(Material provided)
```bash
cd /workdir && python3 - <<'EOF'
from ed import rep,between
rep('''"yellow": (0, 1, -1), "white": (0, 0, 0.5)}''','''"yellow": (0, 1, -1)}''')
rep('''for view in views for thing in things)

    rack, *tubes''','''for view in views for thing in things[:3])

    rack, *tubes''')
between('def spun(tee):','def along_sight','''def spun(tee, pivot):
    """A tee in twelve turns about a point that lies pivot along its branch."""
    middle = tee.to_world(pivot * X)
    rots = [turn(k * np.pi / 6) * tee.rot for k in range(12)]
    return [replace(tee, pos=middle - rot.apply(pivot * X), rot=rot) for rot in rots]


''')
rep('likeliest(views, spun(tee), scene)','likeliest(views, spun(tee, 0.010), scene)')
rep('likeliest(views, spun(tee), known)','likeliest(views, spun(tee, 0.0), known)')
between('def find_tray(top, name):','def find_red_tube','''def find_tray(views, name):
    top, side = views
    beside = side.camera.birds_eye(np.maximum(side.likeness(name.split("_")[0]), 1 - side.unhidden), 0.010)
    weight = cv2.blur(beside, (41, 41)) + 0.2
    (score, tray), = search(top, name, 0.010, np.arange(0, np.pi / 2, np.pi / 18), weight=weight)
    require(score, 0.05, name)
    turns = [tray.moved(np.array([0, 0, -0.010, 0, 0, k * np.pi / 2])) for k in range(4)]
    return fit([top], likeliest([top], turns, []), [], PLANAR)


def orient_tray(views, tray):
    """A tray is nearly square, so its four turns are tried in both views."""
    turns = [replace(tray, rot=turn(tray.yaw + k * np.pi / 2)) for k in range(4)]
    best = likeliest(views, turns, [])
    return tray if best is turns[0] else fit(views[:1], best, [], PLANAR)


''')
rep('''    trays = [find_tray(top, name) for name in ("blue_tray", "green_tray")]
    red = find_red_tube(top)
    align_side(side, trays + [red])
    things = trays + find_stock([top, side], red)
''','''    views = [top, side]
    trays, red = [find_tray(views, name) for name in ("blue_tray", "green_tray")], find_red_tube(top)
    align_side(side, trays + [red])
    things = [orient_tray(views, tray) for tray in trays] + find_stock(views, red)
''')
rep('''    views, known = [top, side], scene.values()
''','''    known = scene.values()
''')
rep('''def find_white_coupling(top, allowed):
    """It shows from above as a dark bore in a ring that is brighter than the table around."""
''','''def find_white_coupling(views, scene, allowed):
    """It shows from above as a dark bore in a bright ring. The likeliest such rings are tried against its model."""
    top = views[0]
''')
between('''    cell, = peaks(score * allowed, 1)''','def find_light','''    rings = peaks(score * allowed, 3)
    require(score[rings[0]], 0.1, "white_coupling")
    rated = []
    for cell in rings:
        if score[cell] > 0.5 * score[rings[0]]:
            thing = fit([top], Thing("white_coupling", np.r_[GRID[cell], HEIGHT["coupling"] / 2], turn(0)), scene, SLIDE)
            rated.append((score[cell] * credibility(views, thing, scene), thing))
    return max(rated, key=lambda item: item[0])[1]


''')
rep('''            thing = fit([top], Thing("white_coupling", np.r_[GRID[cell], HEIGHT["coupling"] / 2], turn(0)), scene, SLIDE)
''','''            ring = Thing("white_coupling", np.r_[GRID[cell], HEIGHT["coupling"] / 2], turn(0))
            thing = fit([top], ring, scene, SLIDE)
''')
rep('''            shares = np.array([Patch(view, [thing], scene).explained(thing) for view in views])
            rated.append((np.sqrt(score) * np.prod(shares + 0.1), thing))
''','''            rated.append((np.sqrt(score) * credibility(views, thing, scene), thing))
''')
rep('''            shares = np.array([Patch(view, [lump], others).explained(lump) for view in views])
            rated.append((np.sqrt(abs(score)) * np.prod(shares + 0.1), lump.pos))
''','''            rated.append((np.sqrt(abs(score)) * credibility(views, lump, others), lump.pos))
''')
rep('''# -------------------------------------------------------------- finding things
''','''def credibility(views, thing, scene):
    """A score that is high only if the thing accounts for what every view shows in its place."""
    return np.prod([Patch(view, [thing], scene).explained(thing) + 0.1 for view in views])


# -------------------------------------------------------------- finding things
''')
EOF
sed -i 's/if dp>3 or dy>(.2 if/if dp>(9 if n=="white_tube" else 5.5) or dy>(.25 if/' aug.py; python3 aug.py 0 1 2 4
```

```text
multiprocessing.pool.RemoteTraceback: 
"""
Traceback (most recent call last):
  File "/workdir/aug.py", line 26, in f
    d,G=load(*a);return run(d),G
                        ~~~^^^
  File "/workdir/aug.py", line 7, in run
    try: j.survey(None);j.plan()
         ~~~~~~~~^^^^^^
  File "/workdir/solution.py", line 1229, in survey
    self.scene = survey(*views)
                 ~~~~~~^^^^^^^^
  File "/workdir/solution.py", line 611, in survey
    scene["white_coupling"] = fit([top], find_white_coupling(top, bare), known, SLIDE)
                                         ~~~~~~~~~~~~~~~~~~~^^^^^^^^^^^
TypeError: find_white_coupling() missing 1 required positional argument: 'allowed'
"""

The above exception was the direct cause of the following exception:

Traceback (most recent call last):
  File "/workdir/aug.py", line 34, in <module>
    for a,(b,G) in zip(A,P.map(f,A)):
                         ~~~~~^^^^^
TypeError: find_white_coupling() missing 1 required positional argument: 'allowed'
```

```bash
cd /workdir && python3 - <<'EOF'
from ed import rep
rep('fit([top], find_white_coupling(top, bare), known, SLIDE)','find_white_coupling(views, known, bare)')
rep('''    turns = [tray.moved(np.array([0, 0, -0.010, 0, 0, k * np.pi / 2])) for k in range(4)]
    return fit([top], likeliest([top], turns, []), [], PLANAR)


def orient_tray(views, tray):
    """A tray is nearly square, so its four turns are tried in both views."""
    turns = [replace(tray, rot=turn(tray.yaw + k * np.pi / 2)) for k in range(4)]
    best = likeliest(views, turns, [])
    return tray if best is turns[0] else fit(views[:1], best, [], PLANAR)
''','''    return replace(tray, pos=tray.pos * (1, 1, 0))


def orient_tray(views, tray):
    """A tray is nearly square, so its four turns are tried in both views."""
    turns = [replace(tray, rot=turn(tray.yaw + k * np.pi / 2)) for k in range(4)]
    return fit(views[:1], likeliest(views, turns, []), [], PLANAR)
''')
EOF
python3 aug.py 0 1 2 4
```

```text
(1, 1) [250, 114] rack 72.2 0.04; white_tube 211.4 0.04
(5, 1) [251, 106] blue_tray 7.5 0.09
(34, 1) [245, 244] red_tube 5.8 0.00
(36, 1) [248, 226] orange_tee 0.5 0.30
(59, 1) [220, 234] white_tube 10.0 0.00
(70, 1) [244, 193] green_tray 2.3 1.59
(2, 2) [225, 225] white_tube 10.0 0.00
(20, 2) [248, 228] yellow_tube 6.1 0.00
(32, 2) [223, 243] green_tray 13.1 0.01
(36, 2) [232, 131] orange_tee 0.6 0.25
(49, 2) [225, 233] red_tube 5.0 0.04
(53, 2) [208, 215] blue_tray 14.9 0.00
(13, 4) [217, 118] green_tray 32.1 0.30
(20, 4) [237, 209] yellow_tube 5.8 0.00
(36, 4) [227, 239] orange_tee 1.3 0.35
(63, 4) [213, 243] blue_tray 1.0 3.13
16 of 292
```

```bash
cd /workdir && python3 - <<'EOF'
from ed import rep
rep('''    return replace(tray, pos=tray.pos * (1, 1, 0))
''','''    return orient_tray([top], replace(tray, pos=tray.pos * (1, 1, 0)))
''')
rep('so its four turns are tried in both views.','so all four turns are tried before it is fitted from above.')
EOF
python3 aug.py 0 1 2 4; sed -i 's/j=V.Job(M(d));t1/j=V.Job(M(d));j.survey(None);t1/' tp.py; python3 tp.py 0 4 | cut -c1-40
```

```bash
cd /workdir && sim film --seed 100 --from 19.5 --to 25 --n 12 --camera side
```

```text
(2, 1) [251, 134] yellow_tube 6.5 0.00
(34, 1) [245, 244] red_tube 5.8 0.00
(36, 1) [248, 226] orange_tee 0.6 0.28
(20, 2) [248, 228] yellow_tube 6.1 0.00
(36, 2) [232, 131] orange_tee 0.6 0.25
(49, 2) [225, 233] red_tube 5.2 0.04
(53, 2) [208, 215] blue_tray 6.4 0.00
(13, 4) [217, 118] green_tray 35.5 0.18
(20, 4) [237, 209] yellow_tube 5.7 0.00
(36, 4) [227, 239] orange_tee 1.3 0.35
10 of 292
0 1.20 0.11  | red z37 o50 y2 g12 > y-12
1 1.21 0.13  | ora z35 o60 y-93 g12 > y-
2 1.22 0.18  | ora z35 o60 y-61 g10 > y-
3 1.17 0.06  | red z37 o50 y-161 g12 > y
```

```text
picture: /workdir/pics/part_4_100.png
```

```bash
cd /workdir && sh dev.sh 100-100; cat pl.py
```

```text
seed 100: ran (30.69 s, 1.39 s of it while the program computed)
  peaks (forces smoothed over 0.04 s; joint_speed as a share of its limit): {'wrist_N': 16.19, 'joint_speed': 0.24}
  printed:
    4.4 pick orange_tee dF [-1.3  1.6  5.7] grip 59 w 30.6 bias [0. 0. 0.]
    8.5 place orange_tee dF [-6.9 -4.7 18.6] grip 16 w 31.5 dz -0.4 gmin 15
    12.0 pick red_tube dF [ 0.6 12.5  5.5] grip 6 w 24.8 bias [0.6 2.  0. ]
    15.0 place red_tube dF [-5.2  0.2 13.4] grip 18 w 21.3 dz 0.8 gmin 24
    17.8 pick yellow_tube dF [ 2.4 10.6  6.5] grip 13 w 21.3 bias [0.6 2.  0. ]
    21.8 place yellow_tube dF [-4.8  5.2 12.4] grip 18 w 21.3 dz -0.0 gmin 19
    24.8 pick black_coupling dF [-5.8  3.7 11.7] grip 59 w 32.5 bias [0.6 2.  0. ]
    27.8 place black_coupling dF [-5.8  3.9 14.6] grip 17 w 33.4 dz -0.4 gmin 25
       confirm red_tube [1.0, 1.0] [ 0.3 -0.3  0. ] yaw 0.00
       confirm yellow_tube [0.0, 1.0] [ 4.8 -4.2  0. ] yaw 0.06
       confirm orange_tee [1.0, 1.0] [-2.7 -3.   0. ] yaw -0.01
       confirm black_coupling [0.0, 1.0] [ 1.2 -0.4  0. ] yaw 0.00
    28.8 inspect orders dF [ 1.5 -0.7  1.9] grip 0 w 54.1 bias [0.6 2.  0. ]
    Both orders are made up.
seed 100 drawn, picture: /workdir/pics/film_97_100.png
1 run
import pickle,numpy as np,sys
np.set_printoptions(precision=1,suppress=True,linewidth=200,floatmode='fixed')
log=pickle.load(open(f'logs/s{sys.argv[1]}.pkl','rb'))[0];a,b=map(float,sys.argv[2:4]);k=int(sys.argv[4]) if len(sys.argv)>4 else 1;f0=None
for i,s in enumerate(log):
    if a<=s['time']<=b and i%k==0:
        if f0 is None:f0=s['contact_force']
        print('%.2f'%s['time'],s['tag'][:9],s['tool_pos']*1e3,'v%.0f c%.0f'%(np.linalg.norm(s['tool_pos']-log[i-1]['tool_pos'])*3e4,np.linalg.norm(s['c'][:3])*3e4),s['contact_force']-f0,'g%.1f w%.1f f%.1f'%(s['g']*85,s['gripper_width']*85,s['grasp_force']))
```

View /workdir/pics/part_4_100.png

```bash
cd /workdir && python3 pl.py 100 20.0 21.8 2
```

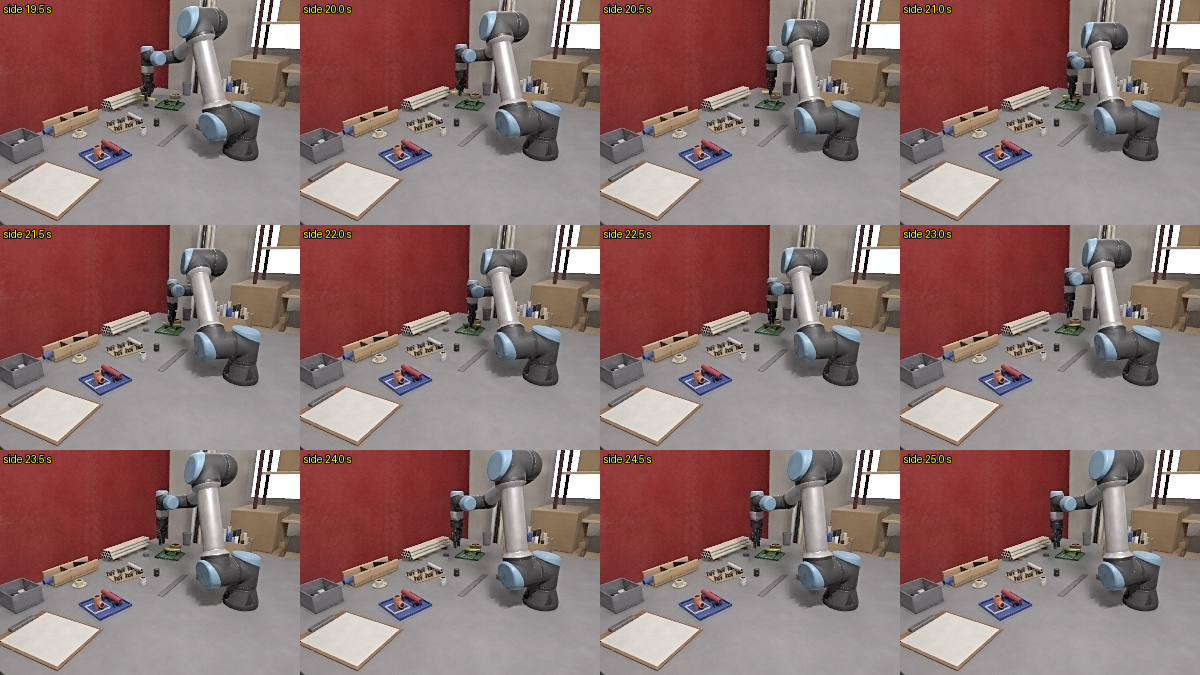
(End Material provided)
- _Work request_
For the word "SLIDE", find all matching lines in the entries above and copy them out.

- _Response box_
            thing = fit([top], Thing("white_coupling", np.r_[GRID[cell], HEIGHT["coupling"] / 2], turn(0)), scene, SLIDE)
rep('''            thing = fit([top], Thing("white_coupling", np.r_[GRID[cell], HEIGHT["coupling"] / 2], turn(0)), scene, SLIDE)
            thing = fit([top], ring, scene, SLIDE)
    scene["white_coupling"] = fit([top], find_white_coupling(top, bare), known, SLIDE)
rep('fit([top], find_white_coupling(top, bare), known, SLIDE)','find_white_coupling(views, known, bare)')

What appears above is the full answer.